Марина Цветаева не знала, удалось ли мужу уехать или его кости навсегда остались в русской земле. Она молится за него и требует этого от Али.

Но надежда становилась все слабее и слабее. В десяти стихотворениях цикла «Разлука» Цветаева то совсем уже уверена в смерти мужа («Меж нами струится лестница Леты»), и тогда она мечтает отправиться вслед за ним: («…вниз головой / С башни!»), то продолжает надеяться («Чтоб не избрал его / Зевес – / Молись!»). То сожалеет, что на земле ее держит «Последняя прелесть, / Последняя тяжесть – / Ребенок…», то утверждает: «…с этой последнею / Прелестью – справлюсь…»

В марте 1921 года уезжал за границу Эренбург. Цветаева умоляла его разыскать Сережу. Илья Григорьевич обещал сделать все возможное и увез с собой письмо Марины Ивановны:

...

«Мой Сереженька!

…Мне страшно Вам писать, я так давно живу в тупом задеревенелом ужасе, не смея надеяться, что живы – и лбом – руками – грудью отталкиваю то, другое. Не смею. – Вот все мои мысли о Вас.

<…> Мне трудно Вам писать.

Быт, – все это такие пустяки! Мне надо знать одно – что Вы живы.

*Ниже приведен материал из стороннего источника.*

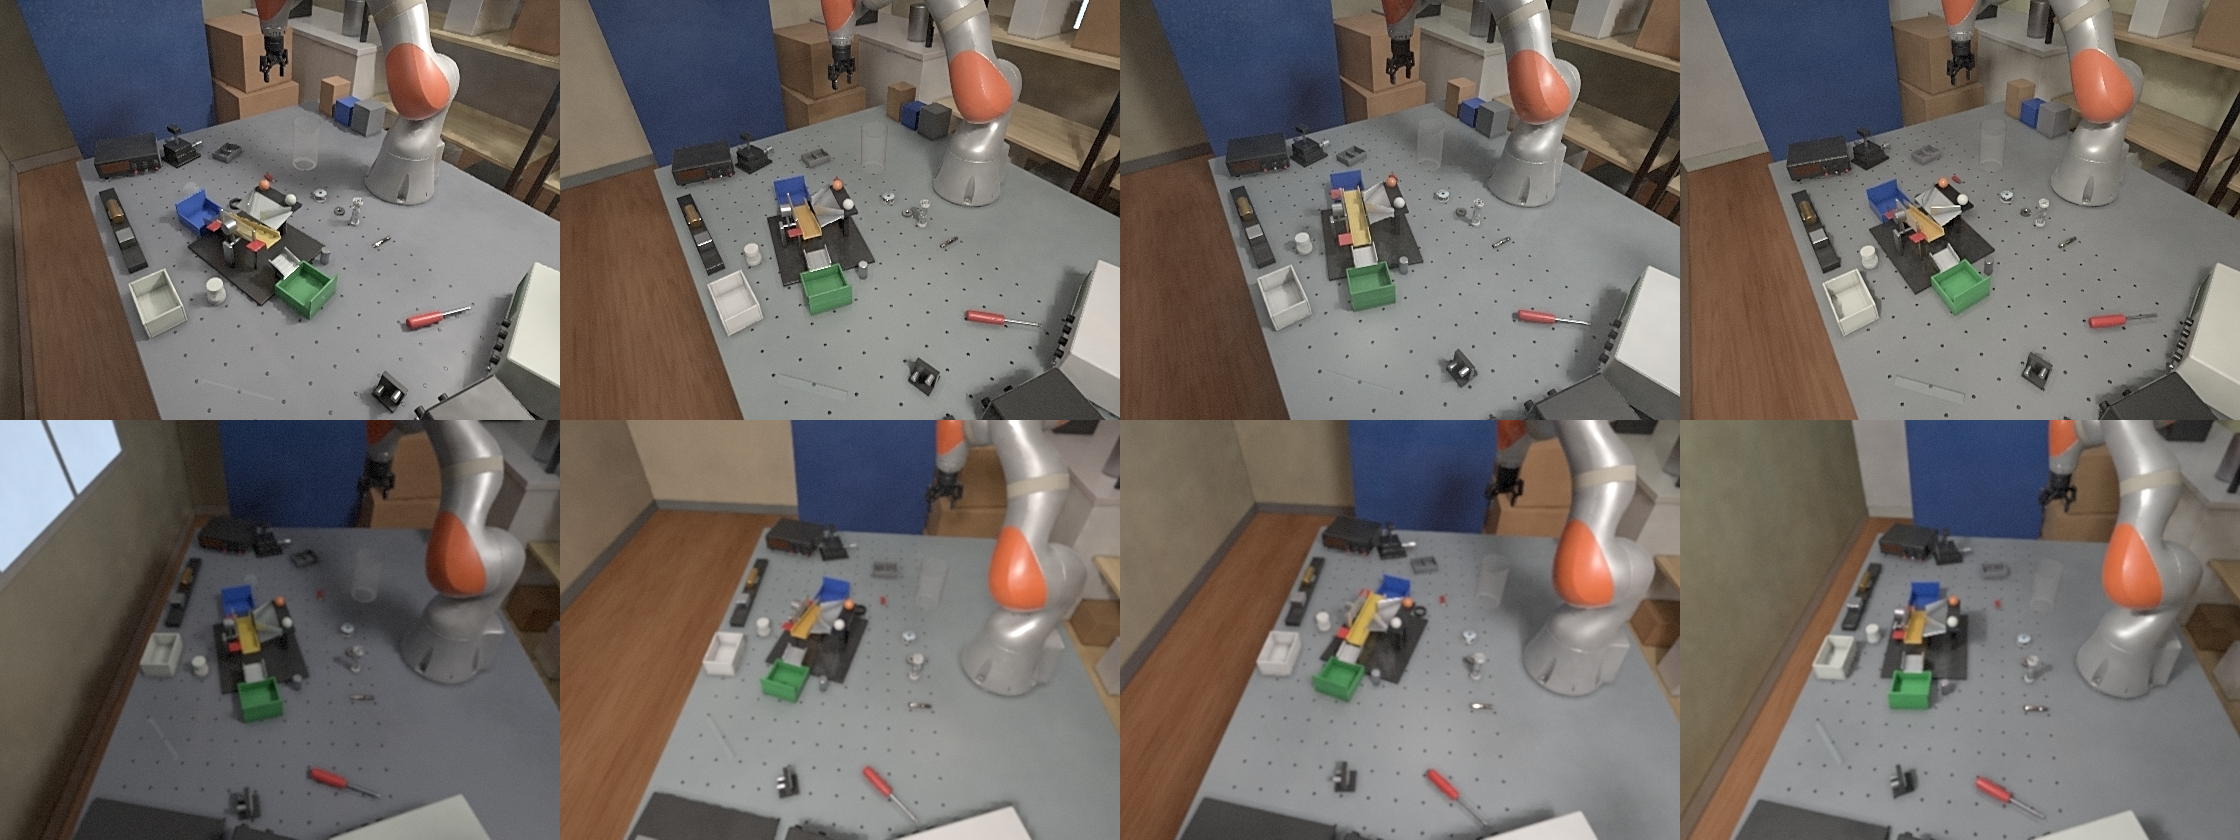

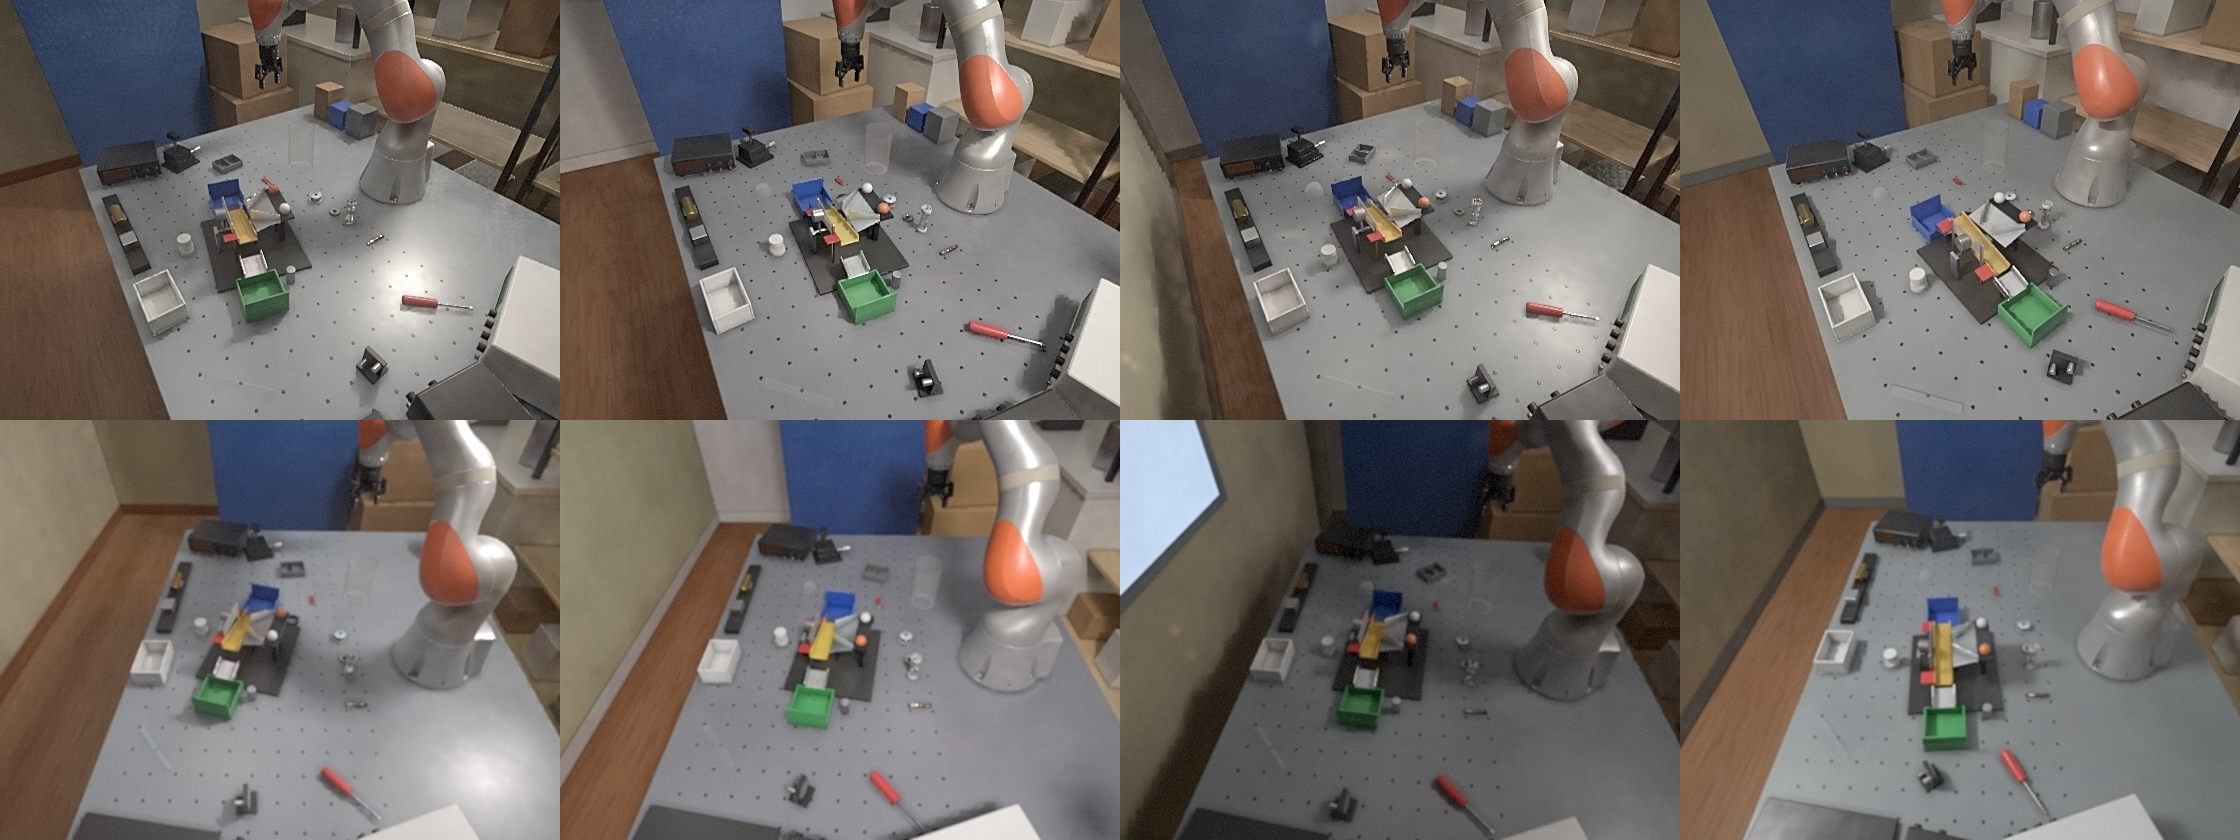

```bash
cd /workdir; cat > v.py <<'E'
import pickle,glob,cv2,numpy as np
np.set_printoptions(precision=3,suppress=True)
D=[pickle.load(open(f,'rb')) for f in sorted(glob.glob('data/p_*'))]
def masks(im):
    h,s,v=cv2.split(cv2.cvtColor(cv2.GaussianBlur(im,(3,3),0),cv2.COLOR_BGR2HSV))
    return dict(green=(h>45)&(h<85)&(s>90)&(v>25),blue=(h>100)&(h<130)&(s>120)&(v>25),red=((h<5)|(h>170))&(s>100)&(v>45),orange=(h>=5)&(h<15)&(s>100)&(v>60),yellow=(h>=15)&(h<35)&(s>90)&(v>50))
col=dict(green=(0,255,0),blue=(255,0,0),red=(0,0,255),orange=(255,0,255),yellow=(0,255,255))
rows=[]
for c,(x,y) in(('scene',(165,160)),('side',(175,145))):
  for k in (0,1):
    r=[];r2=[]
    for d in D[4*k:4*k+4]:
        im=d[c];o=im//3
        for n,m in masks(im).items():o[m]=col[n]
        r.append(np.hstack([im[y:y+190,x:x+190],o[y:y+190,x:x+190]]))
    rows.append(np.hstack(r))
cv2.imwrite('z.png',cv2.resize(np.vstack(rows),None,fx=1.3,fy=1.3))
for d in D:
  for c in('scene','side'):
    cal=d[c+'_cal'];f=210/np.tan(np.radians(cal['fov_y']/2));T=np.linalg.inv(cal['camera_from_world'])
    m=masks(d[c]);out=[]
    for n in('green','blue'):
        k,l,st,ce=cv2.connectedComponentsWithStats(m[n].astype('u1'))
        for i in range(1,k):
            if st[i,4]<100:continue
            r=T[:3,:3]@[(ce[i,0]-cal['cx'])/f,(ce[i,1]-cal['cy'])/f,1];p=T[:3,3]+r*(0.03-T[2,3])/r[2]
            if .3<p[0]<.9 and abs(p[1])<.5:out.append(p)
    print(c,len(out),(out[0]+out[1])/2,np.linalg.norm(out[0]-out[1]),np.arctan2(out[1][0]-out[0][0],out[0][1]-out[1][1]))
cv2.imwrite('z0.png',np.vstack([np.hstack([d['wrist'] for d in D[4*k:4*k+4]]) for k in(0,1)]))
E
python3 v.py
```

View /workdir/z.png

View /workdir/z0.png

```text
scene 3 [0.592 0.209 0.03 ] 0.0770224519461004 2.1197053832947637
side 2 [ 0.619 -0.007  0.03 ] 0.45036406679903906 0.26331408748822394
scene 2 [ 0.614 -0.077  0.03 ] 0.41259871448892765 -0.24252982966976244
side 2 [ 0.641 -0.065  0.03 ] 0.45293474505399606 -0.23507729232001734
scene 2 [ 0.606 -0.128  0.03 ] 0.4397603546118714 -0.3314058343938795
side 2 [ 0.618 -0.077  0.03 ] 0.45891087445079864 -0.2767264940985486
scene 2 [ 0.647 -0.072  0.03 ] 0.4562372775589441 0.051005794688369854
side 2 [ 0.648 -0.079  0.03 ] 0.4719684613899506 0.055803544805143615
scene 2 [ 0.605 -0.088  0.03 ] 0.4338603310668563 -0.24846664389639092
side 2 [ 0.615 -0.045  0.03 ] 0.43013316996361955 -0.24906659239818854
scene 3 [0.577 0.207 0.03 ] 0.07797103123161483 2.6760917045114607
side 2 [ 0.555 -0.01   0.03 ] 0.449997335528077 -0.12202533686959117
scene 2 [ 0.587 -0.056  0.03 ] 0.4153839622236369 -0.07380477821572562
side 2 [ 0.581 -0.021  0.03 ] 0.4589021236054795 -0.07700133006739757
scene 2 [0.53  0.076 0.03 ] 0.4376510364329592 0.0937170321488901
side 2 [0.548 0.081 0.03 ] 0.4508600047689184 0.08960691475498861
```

А если Вы живы, я ни о чем не могу говорить: лбом в снег!

Мне трудно Вам писать, но буду, п.ч. 1/1 000 000 доля надежды: а вдруг? Бывают же чудеса!

<…> – Сереженька, умру ли я завтра или до 70 л<ет> проживу – все равно – я знаю, как знала уже тогда, в первую минуту: – Навек. – Никого другого.

– Я столько людей перевидала, во стольких судьбах перегостила, – нет на Земле второго Вас, это для меня роковое.

Да я и не хочу никого другого, мне от всех брезгливо и холодно, только моя легко взволнованная играющая поверхность радуется людям, глазам, словам. Все трогает, ничего не пронзает, я от всего мира заграждена – Вами.

Я просто НЕ МОГУ никого любить.

<…> С<ереженька>, в прошлом году, в Сретение, умерла Ирина. Болели обе, Алю я смогла спасти, Ирину – нет.

С<ереженька>, если Вы живы, мы встретимся, у нас будет сын. Сделайте как я: НЕ помните.

<…> Не принимайте моего отношения за бессердечие. Это – просто – возможность жить. Я одеревенела, стараюсь одеревенеть. Но – самое ужасное – сны. Когда я вижу ее во сне – кудрявую голову и обмызганное длинное платье – о, тогда, Сереженька, – нет утешенья, кроме смерти.